Essential questions were, "Can we do new stuff? Or can we do the stuff we already do better with this information," Murphy said.
The imagery and data were helpful, but warning licenses were a sticking point. The data obtained by NASA under the pilot program was through scientific case licenses with limitations on publication.
"Standard scientific collaborations were inhibited by the license agreement," Murphy said. "Being able to share information and collaborate is highly important."
NASA plans to obtain additional data under customary scientific use licenses. That means NASA is unable to purchase as much data as it could with more restrictive permissions, but the transformation is "necessary both for our ability to manage the interactions with principal investigators and their expectations," Murphy said.

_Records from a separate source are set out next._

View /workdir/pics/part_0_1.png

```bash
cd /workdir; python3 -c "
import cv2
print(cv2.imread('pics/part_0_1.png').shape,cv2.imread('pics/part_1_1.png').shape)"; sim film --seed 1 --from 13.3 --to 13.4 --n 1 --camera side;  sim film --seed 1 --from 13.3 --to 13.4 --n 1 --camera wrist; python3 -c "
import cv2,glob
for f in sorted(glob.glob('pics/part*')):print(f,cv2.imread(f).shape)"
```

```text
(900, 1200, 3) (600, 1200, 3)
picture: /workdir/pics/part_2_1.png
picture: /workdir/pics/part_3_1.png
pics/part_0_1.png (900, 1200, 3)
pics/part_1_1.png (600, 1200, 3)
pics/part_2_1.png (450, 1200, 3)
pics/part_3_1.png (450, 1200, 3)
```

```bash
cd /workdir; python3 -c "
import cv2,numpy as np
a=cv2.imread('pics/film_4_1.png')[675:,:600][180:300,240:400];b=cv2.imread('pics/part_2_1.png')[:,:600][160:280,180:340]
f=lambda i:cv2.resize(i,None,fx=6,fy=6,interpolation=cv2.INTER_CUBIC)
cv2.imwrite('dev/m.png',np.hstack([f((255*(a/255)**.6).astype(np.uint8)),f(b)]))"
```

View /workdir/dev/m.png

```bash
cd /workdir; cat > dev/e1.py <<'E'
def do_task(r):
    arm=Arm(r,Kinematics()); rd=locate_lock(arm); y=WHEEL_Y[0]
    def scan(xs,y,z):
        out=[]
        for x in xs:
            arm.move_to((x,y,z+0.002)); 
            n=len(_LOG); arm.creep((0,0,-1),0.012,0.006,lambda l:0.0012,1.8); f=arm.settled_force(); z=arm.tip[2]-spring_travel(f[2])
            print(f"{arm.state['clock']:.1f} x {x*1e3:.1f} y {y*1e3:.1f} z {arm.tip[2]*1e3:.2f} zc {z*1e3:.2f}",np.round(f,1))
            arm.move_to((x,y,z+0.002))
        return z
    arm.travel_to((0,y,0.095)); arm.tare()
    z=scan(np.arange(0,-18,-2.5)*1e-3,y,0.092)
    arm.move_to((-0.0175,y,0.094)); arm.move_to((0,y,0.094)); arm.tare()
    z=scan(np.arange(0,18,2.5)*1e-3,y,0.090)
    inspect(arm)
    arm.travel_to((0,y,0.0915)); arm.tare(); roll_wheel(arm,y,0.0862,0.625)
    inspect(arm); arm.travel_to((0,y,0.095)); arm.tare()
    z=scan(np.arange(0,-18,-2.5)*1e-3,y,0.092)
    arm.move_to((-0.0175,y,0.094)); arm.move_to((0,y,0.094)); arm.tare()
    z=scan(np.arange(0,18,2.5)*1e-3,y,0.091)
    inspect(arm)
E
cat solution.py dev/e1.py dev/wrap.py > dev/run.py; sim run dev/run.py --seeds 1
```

The Commercial Smallsat Data Acquisition program of NASA may bring additional vendors into the process.
"We're going to offer opportunities to on-ramp new vendors continuously," Murphy said. "This will happen every year to year and a half."
Apart from Maxar, Planet, and Spire, Teledyne Brown Engineering is providing Earth imagery and data to NASA from the DLR Earth Sensing Imaging Spectrometer, a hyperspectral imager mounted on the outer part of the International Space Station.
"We've agreed in the last week or so that we're going to have unlimited access to those products for a period about a year and a half, including about 50 percent of the tasking capability," Murphy said.